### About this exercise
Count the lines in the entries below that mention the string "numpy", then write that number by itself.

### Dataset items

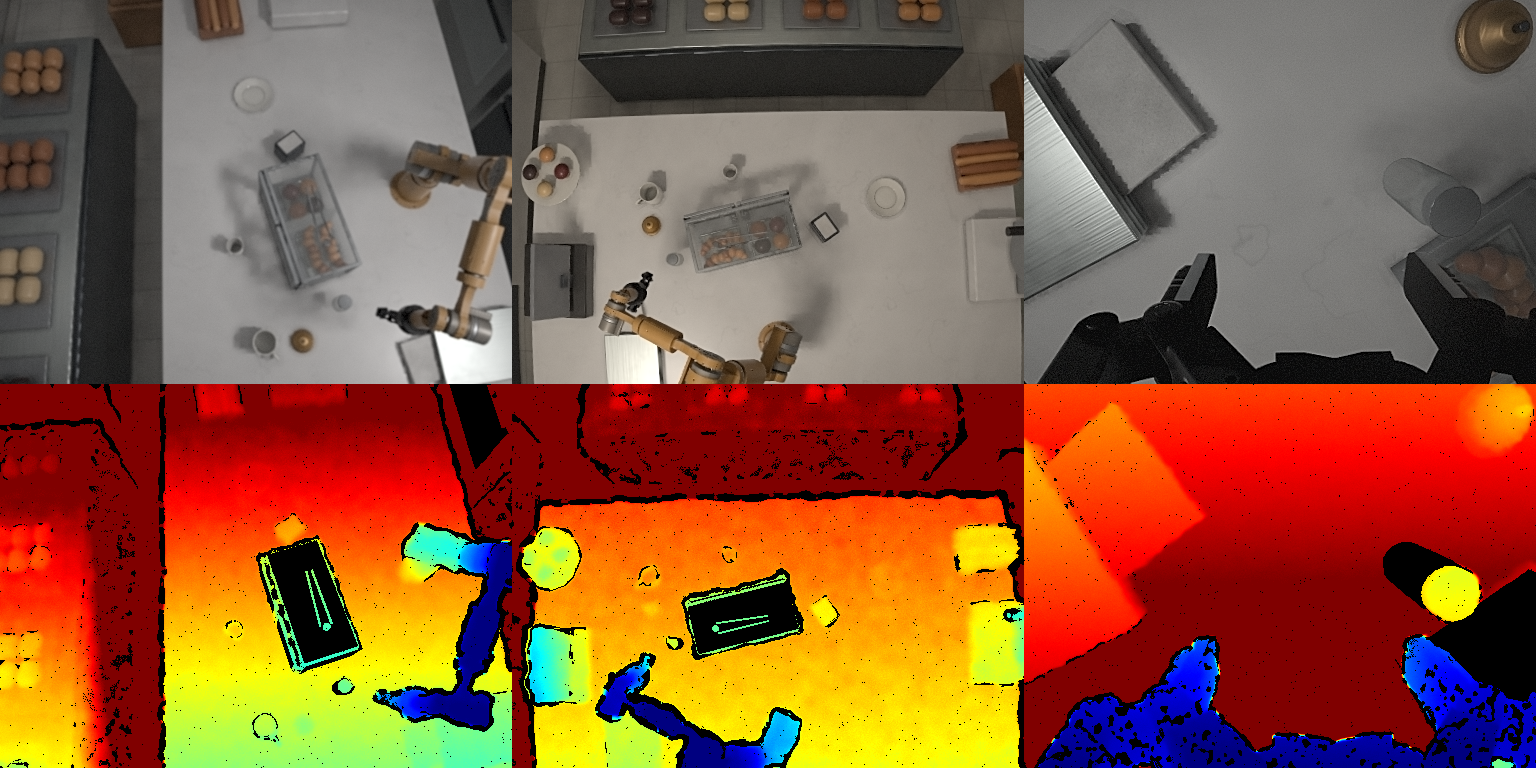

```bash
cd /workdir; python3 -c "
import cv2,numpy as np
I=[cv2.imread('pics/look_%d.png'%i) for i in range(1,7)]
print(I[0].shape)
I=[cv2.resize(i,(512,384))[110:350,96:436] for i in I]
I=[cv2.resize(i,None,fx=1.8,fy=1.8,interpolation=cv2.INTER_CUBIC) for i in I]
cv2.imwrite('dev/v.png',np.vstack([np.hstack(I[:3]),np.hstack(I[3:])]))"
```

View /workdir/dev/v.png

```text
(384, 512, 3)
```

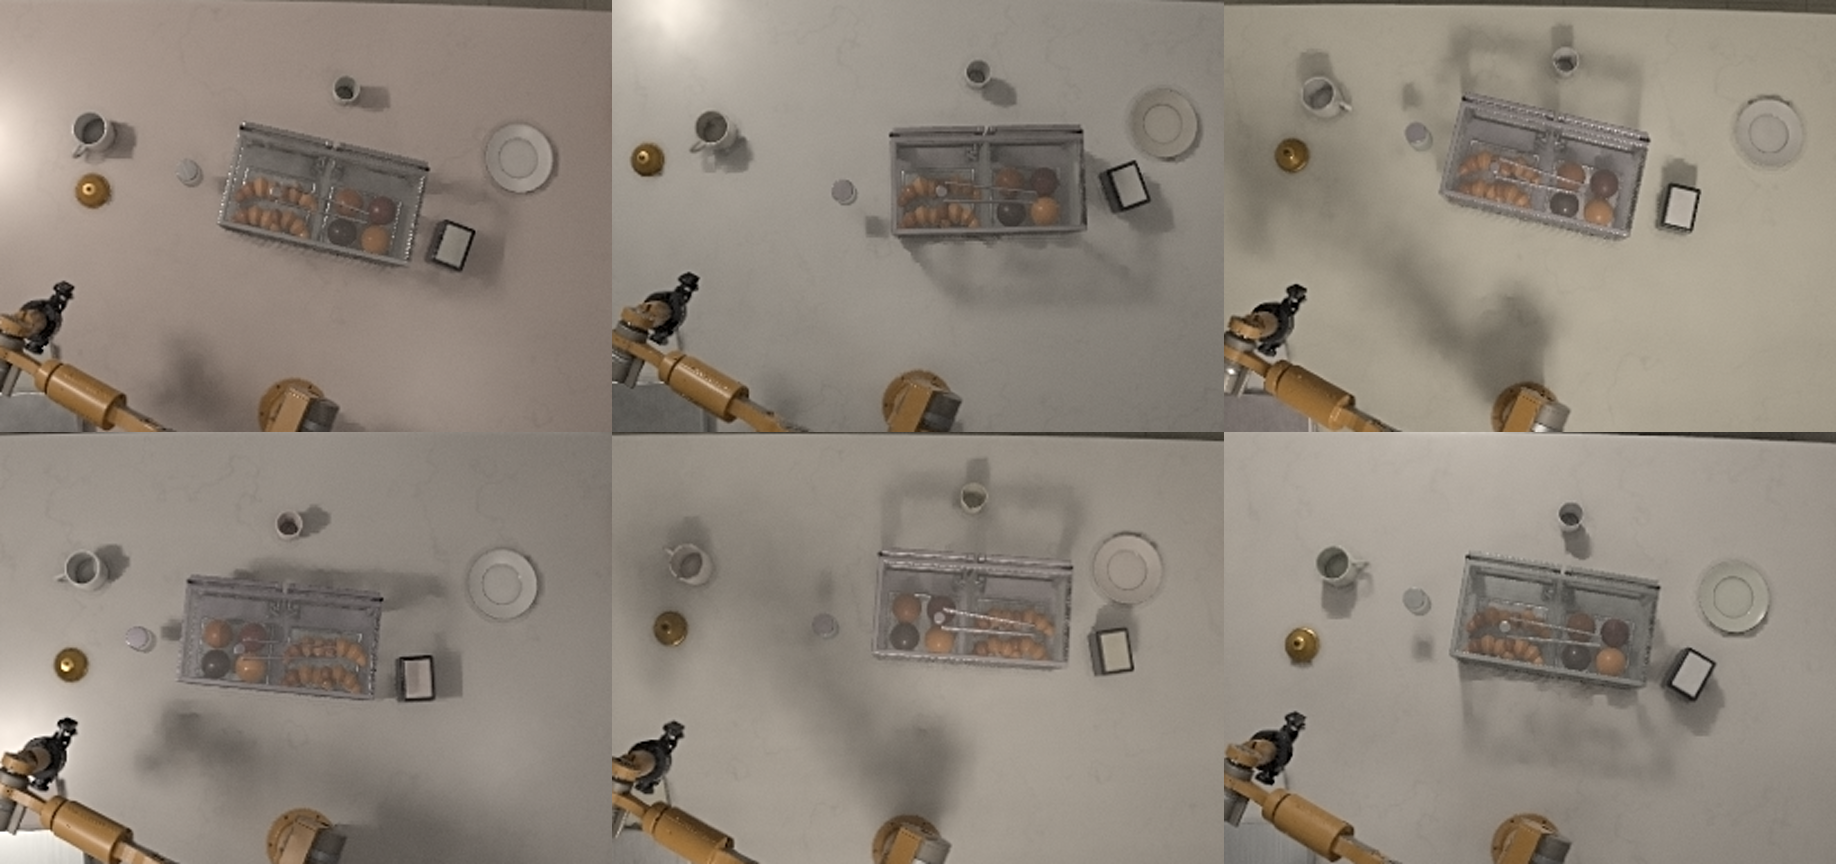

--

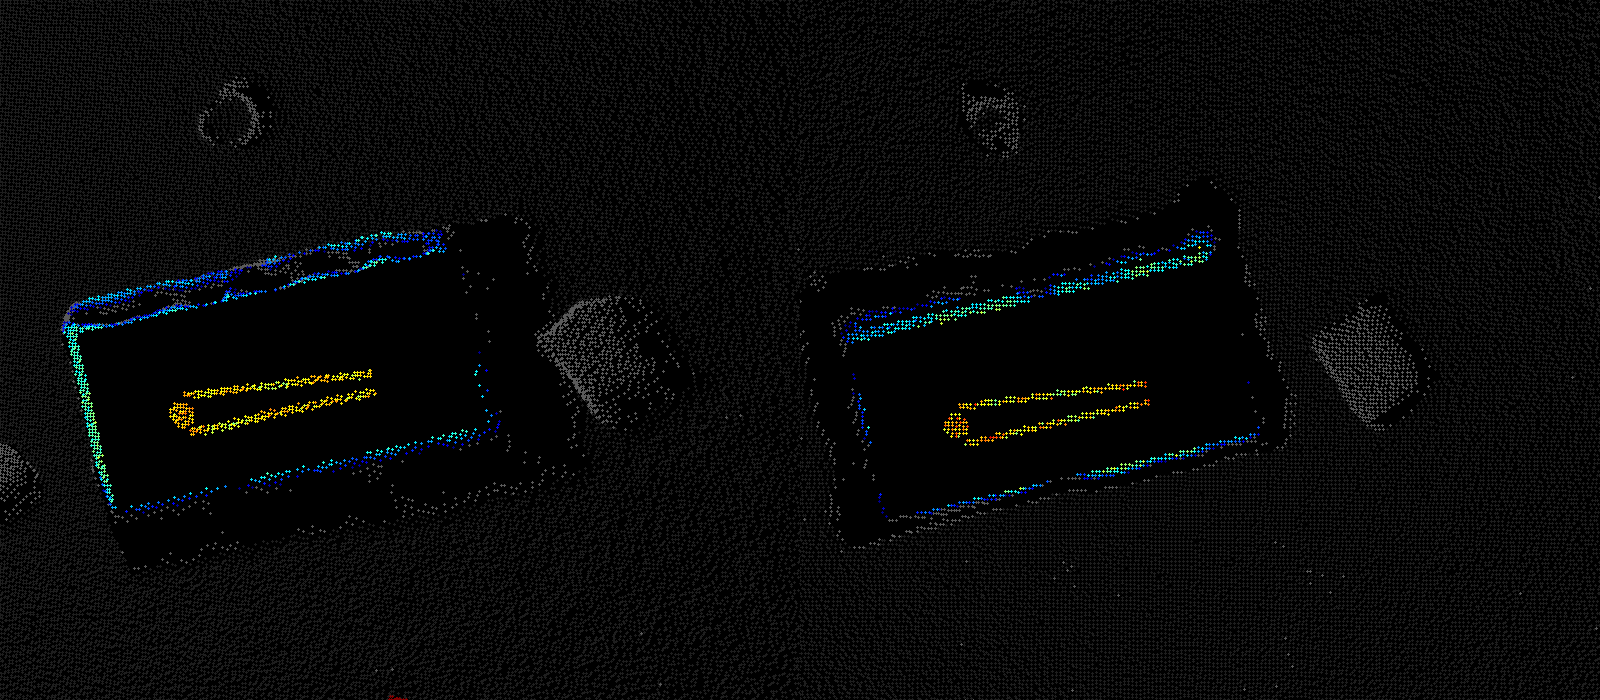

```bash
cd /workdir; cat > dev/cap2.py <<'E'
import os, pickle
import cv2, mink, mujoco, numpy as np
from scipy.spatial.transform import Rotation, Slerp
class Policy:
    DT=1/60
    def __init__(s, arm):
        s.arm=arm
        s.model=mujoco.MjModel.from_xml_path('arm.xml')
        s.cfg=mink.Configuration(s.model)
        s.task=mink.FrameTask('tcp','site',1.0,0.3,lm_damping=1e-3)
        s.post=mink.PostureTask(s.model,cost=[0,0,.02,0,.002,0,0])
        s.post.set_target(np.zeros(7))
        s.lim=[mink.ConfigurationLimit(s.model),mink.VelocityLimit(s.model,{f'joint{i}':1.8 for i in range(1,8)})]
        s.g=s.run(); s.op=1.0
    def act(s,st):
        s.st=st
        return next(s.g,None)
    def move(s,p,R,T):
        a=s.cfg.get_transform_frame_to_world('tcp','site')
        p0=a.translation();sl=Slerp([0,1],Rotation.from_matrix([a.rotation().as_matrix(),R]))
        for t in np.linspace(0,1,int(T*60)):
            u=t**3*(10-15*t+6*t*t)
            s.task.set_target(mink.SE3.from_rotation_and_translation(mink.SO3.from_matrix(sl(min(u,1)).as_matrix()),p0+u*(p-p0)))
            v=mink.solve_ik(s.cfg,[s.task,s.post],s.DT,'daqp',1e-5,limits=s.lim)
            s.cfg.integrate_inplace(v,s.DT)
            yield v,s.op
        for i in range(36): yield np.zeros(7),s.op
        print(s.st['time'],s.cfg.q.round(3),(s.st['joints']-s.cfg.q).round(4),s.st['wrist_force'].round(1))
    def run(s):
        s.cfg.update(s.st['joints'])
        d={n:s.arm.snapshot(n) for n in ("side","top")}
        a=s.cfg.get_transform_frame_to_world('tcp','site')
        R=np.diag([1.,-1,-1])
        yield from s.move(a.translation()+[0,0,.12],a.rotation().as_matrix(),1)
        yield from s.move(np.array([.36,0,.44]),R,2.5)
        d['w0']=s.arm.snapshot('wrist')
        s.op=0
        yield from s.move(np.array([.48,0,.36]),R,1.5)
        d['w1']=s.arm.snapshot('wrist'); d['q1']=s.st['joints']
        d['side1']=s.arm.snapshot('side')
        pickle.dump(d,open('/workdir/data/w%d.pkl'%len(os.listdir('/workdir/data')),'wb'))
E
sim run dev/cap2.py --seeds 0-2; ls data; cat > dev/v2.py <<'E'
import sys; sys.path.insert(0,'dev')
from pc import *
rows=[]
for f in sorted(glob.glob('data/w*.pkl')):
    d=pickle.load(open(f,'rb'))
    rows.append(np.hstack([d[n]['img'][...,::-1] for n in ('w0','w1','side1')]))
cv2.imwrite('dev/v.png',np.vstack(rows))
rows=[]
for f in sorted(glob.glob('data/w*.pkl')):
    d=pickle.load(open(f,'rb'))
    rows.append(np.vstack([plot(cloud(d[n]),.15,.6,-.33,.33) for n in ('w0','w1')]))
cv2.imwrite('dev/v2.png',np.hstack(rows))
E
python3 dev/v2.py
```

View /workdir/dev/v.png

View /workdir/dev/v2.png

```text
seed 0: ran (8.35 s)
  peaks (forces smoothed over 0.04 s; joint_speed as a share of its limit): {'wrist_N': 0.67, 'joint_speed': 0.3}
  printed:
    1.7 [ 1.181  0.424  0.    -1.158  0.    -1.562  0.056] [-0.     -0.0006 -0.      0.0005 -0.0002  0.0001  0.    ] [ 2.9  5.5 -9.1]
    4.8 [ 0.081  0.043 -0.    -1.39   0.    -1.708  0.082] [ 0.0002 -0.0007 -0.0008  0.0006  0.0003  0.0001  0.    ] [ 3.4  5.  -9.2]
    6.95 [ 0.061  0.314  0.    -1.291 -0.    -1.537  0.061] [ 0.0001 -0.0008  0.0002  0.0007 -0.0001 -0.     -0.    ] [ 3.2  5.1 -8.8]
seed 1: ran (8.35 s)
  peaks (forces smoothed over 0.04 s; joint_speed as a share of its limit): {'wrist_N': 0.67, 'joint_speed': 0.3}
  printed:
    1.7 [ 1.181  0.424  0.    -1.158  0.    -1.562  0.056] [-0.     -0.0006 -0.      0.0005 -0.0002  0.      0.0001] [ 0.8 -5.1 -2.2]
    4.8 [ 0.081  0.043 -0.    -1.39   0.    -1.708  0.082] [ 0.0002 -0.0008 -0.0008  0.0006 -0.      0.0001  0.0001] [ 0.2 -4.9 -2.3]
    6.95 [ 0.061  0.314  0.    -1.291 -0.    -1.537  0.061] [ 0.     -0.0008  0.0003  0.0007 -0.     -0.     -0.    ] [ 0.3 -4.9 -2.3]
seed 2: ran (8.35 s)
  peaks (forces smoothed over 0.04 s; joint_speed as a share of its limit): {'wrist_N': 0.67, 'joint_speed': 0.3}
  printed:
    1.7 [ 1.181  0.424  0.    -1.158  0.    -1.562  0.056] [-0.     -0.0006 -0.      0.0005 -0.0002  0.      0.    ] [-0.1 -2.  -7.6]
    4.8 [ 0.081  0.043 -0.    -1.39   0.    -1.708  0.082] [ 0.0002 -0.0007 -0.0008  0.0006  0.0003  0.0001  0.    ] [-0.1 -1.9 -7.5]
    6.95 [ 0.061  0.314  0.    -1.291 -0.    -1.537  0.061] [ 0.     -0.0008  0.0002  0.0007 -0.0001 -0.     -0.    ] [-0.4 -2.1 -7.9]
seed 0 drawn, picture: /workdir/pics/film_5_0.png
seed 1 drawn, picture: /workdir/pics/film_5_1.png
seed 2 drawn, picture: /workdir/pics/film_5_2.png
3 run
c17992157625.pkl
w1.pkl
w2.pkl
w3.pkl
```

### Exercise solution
2